- Born: 1911 Kolozsvár, Austria-Hungary (now Cluj-Napoca, Romania)
- Died: 1994 (aged 82–83)

= Piroska Hévizi =

Piroska Hévizi (1911–1994) was a Hungarian Jewish painter, photographer, fashion designer, and Holocaust survivor. Born in Kolozsvár (now Cluj-Napoca, Romania), she built an early career as a successful portrait photographer before moving into painting and design. A survivor of the Bergen-Belsen concentration camp, she later created a deeply personal series of expressionist artworks based on her wartime experiences, culminating in the 1986 exhibition Mementó in Budapest. Her work is held in the collection of the Hungarian Jewish Museum and Archives in Budapest.

==Early life and education==
Hévizi was born in 1911 into a Transylvanian Jewish family in Kolozsvár, Austria-Hungary (now Cluj-Napoca, Romania). She trained as a photographer and operated a prestigious portrait studio in her hometown for eight years, photographing notable public figures including actors, politicians, and artists. Seeking further artistic expression, she moved to Budapest to study painting at the free schools of Tibor Gallé, Béla Iványi Grünwald, and Péter Szüle. She also studied fashion design and became a designer for the Fenyves Department Store. During this period, she participated in fashion shows in Paris and traveled for study tours in Italy, Transylvania, Poland, Czechoslovakia, and the United States.

==Holocaust and postwar work==
Hévizi’s career was interrupted by World War II. She was deported to the Bergen-Belsen concentration camp, where she remained until liberation on 15 April 1945. After the war, she traveled throughout Hungary visiting factories and teaching art to young people. During the rebuilding of the Széchenyi Chain Bridge in Budapest, she overcame a fear of heights to photograph bridge workers up close. In a 1983 interview, she described feeling compelled to capture the "living history" of the postwar city, stating:

“The stones of the ruined city, the bent backs of the workers, their tireless hands, and the enthusiastic work of hungry laborers all came under my pen and ink... I roamed the streets all day. I drew everything in sight.”

Although she survived Bergen-Belsen, Hévizi did not begin producing Holocaust-themed artwork until nearly 40 years later. In her 70s, she wrote:

"I am increasingly determined... that I must return to the world of the concentration camps once more, and after forty years, I must paint about it again in an artistically clear way... it is important to remember the horrors, and in doing so, strengthen the millions fighting for peace."

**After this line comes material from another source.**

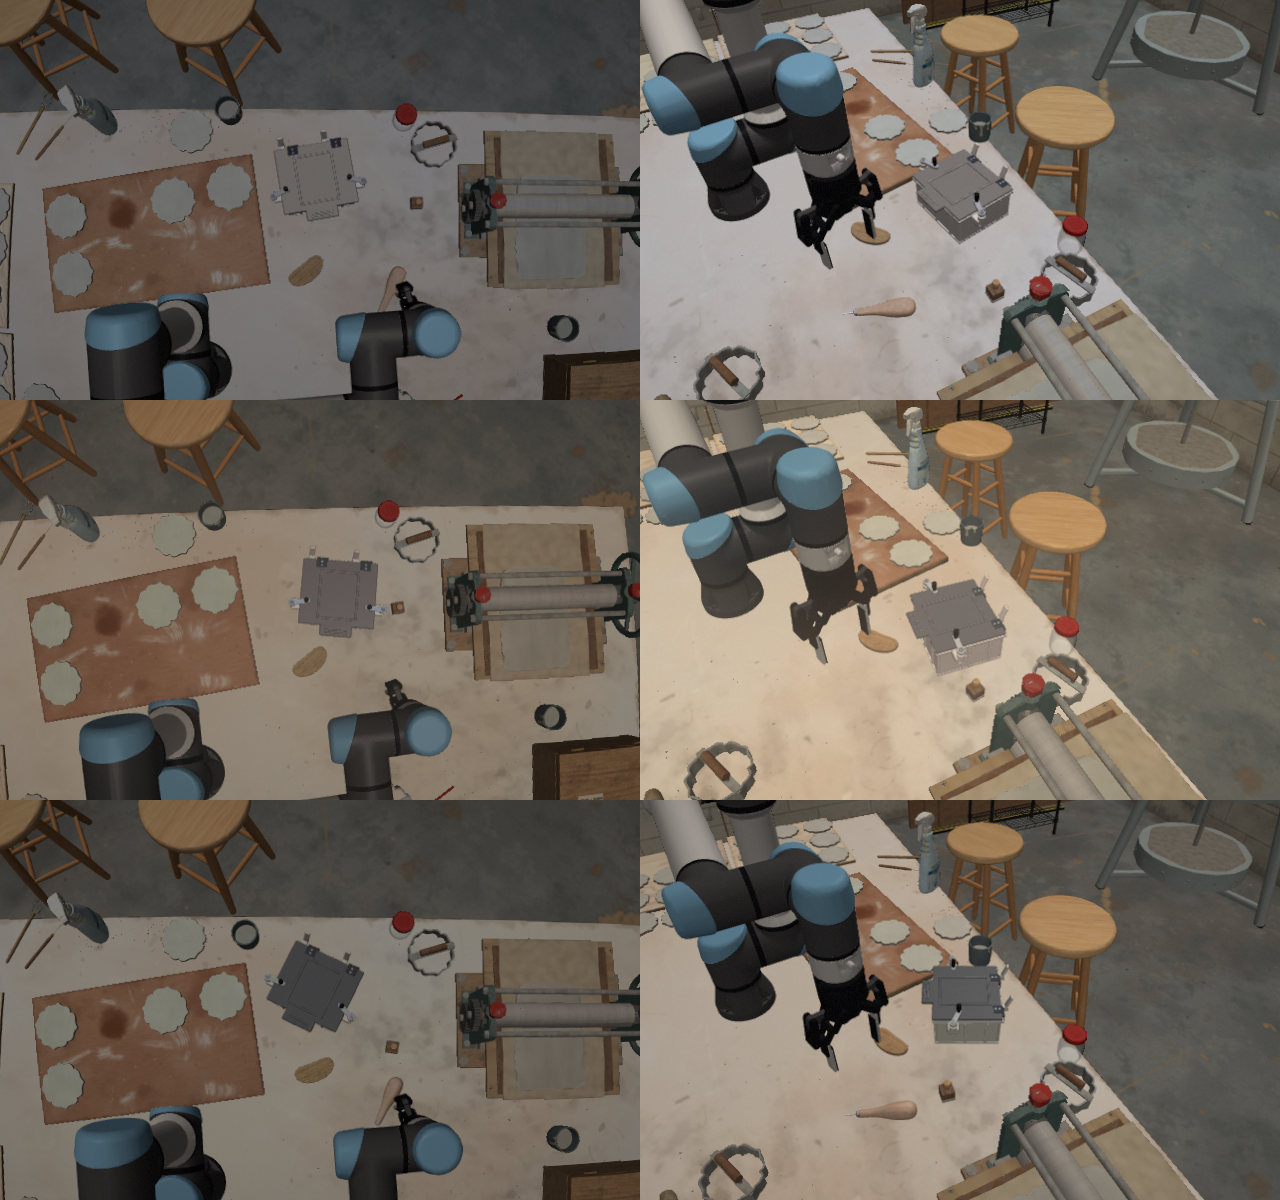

Between 1983 and 1986, she created a series of expressionist paintings confronting her memories of Bergen-Belsen. These works, marked by simplified forms and vivid color, were described as reminiscent of children's drawings—emotionally direct but visually stylized.

In October 1985, an exhibition titled Mementó, featuring Piroska Hévizi’s Holocaust-themed works, was held in a school gallery in Dunaújváros, an industrial city in Hungary. The exhibition, likely organized by local educators, included paintings such as Éhség (Hunger), A barakk (The Barrack), and A kivégzés (The Execution). The show was publicly recommended in the local newspaper by Gábor Ö. Pogány, then director of the Hungarian National Gallery, underscoring its cultural and educational significance despite the political constraints of the time.

==Legacy==
Her painting Éhség from the Mementó series is part of the permanent collection of the Hungarian Jewish Museum and Archives. Art historian Gábor Ö. Pogány noted that the power of Hévizi’s work “lies not in the realistic closeness of 'epic horror', but in the means of artistic expression.” Her late works stand as an important postwar attempt to artistically confront trauma through a personal visual language.